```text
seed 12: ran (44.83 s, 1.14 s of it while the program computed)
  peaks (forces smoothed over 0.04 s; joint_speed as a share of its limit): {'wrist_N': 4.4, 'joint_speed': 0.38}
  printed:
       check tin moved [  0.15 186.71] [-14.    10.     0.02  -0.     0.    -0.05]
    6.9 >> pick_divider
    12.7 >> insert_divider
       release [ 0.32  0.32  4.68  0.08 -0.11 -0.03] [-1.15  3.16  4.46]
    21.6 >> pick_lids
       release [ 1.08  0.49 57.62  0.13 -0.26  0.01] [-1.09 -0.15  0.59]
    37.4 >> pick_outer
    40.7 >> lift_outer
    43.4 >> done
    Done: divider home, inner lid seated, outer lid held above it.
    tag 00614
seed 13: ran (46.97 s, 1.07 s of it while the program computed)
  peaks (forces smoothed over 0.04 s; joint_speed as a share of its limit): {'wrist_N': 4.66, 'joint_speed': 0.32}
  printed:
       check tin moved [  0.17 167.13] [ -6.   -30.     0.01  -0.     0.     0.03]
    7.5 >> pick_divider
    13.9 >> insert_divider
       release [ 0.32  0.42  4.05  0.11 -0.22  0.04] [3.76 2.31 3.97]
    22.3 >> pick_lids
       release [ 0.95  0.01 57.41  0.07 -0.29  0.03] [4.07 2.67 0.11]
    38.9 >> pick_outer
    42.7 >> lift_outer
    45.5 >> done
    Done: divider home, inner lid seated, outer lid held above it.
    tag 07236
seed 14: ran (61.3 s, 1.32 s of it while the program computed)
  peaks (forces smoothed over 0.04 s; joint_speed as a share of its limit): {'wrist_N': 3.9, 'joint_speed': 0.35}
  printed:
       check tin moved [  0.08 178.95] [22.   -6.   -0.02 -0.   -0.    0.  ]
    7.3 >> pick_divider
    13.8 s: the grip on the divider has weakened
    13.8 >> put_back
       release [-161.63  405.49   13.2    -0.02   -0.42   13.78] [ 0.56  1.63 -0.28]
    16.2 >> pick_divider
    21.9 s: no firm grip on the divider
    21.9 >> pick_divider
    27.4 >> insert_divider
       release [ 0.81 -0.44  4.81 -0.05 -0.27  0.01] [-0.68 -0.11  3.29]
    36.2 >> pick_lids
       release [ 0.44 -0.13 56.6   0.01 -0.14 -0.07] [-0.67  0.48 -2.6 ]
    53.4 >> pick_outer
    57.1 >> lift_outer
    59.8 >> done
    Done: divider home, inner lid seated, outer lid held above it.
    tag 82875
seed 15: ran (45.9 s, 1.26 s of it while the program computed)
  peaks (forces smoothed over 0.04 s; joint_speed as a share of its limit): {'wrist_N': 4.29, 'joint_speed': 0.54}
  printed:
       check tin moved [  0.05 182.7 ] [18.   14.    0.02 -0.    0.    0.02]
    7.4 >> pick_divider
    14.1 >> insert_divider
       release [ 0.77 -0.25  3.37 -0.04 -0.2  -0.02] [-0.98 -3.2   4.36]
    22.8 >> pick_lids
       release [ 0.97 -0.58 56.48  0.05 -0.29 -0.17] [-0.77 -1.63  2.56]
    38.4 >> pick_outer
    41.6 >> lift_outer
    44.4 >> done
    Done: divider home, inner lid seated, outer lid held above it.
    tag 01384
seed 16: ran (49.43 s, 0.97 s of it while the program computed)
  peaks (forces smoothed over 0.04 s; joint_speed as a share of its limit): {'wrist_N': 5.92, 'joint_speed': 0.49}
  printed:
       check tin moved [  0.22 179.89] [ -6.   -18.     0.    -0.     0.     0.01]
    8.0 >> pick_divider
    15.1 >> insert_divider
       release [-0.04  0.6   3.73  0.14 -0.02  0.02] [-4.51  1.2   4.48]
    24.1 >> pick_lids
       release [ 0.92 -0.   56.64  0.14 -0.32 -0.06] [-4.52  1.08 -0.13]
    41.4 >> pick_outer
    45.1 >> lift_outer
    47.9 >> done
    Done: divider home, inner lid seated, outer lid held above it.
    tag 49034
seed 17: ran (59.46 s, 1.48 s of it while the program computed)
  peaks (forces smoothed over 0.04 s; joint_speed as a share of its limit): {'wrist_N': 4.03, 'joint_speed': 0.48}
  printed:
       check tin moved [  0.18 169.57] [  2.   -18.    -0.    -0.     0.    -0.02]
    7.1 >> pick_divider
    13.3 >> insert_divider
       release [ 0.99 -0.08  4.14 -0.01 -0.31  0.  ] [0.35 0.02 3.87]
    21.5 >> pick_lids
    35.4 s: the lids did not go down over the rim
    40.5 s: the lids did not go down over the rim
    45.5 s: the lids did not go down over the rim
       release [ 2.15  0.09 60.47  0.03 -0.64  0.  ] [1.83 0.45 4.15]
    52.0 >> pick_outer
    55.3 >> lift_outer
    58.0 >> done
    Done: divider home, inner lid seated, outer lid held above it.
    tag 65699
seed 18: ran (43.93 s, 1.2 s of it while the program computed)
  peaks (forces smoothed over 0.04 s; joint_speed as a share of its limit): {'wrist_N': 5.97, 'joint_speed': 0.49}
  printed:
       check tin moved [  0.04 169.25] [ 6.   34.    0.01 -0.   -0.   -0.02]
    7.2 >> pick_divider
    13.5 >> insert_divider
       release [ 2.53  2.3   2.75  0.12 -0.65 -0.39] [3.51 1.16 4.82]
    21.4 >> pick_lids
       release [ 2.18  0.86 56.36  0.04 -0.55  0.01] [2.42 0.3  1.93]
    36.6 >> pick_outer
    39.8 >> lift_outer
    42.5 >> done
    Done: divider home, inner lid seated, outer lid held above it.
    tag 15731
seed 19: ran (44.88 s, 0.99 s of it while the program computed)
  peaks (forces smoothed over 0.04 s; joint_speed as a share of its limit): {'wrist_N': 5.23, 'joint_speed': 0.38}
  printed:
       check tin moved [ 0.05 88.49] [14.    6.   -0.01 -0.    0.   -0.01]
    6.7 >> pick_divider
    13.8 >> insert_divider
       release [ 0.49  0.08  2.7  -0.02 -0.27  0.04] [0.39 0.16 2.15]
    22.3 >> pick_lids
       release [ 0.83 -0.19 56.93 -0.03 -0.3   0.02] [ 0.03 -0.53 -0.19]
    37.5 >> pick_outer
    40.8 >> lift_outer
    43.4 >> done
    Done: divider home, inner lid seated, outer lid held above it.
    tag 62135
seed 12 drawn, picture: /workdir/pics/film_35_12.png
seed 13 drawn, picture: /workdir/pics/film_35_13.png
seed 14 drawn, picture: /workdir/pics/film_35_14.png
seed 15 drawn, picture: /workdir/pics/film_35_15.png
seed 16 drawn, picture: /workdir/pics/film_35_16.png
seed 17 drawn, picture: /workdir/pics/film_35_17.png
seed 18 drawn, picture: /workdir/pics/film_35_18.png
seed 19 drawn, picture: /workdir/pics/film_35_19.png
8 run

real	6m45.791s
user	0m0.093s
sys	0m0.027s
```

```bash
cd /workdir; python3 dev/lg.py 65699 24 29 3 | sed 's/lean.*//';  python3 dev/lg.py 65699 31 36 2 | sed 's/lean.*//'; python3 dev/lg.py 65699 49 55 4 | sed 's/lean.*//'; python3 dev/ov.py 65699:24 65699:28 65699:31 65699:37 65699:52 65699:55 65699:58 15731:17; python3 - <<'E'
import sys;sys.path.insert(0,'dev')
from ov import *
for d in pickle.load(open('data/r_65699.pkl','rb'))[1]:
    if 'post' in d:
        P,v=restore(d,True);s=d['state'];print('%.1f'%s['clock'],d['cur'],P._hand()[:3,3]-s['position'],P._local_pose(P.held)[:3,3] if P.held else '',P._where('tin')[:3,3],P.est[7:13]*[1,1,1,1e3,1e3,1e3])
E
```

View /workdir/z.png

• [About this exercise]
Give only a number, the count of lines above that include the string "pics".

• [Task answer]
8